Vice President William Lai (賴清德) remained in the lead in support rate among presidential candidates, while former Taipei mayor Ko Wen-je (柯文哲) had overtaken New Taipei City Mayor Hou You-yi (侯友宜) to claim second, a Taiwanese Public Opinion Foundation poll showed yesterday.
It showed that 36.5 percent of respondents supported Lai, the Democratic Progressive Party’s (DPP) presidential candidate, 29.1 percent supported Ko of the Taiwan People’s Party (TPP) and 20.4 percent supported Hou, the Chinese Nationalist Party’s (KMT) candidate.
Ko was most favored among respondents aged 20 to 34, while Lai and Ko had similar favorability in the 35 to 44 and 45 to 54 age groups, the poll showed.
Photo: Taipei Times file
However, Lai led among those aged 55 or above, it showed.
Among DPP supporters, 84 percent supported Lai, 3.3 percent backed Hou and 8.1 percent supported Ko, it showed.
Among KMT supporters, it was 65 percent for Hou, 20 percent for Ko and 8.5 percent backing Lai, while 77 percent of respondents who affiliated with the TPP backed Ko, 11 percent supported Hou and 6.8 percent backed Lai.

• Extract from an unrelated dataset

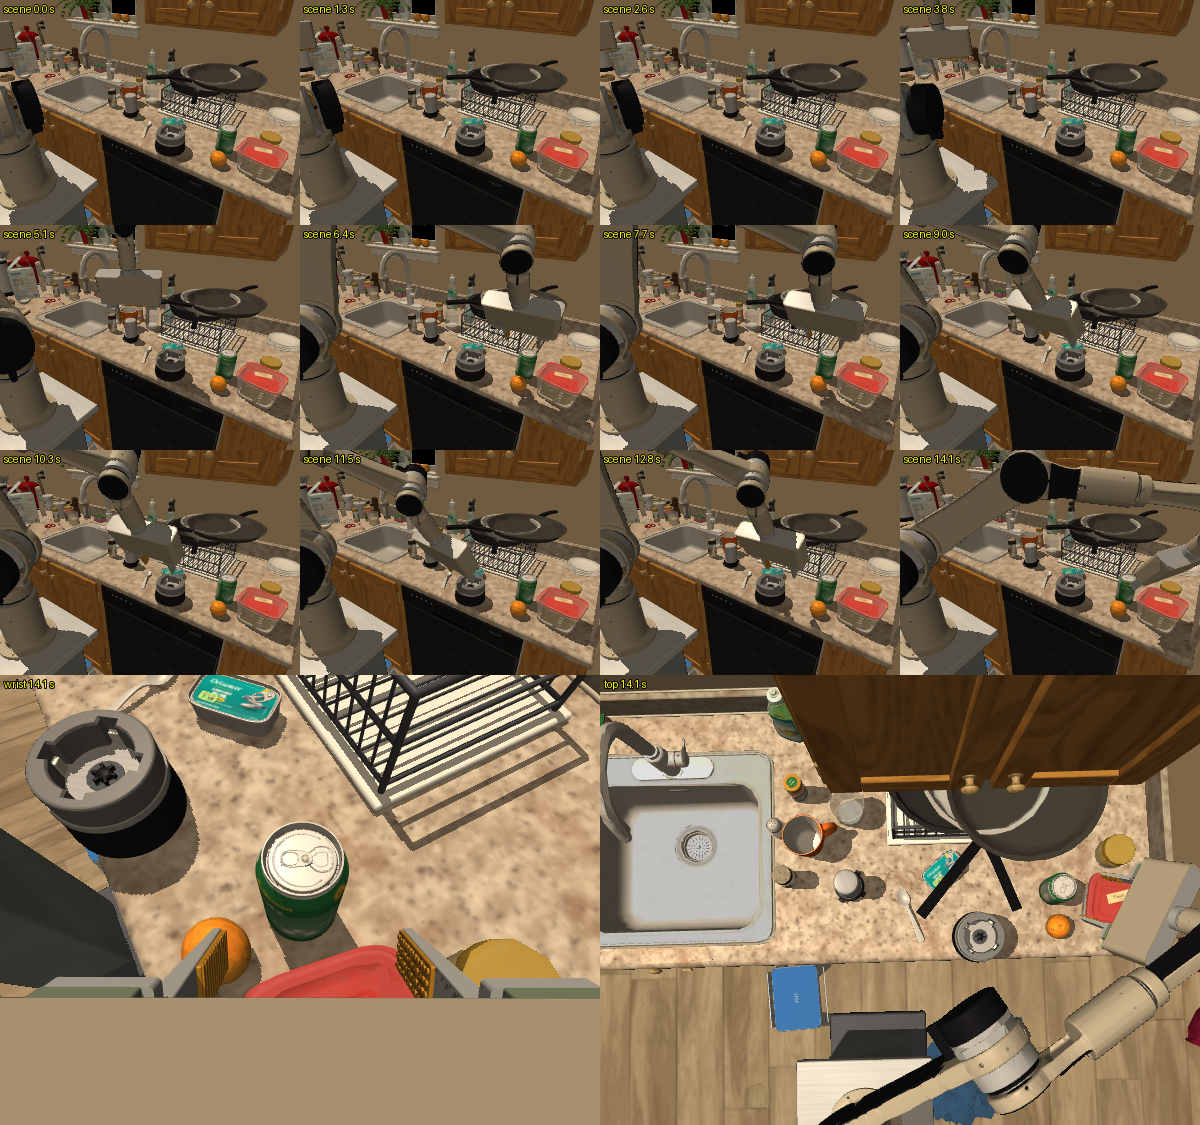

Foundation chairman Michael You (游盈隆) said that support for Lai increased 0.7 percentage points from its poll released last month, while Ko gained 4 percentage points and Hou fell 7.2 percentage points.
Hou last month led Ko by 2.5 percentage points, but the TPP chairman led Hou by 8.7 percentage points this month, You said.
The poll was conducted on Monday and Tuesday last week via landline calls targeting adults aged 20 or older.
It garnered 1,080 valid responses and had a margin of error of 2.98 percentage points.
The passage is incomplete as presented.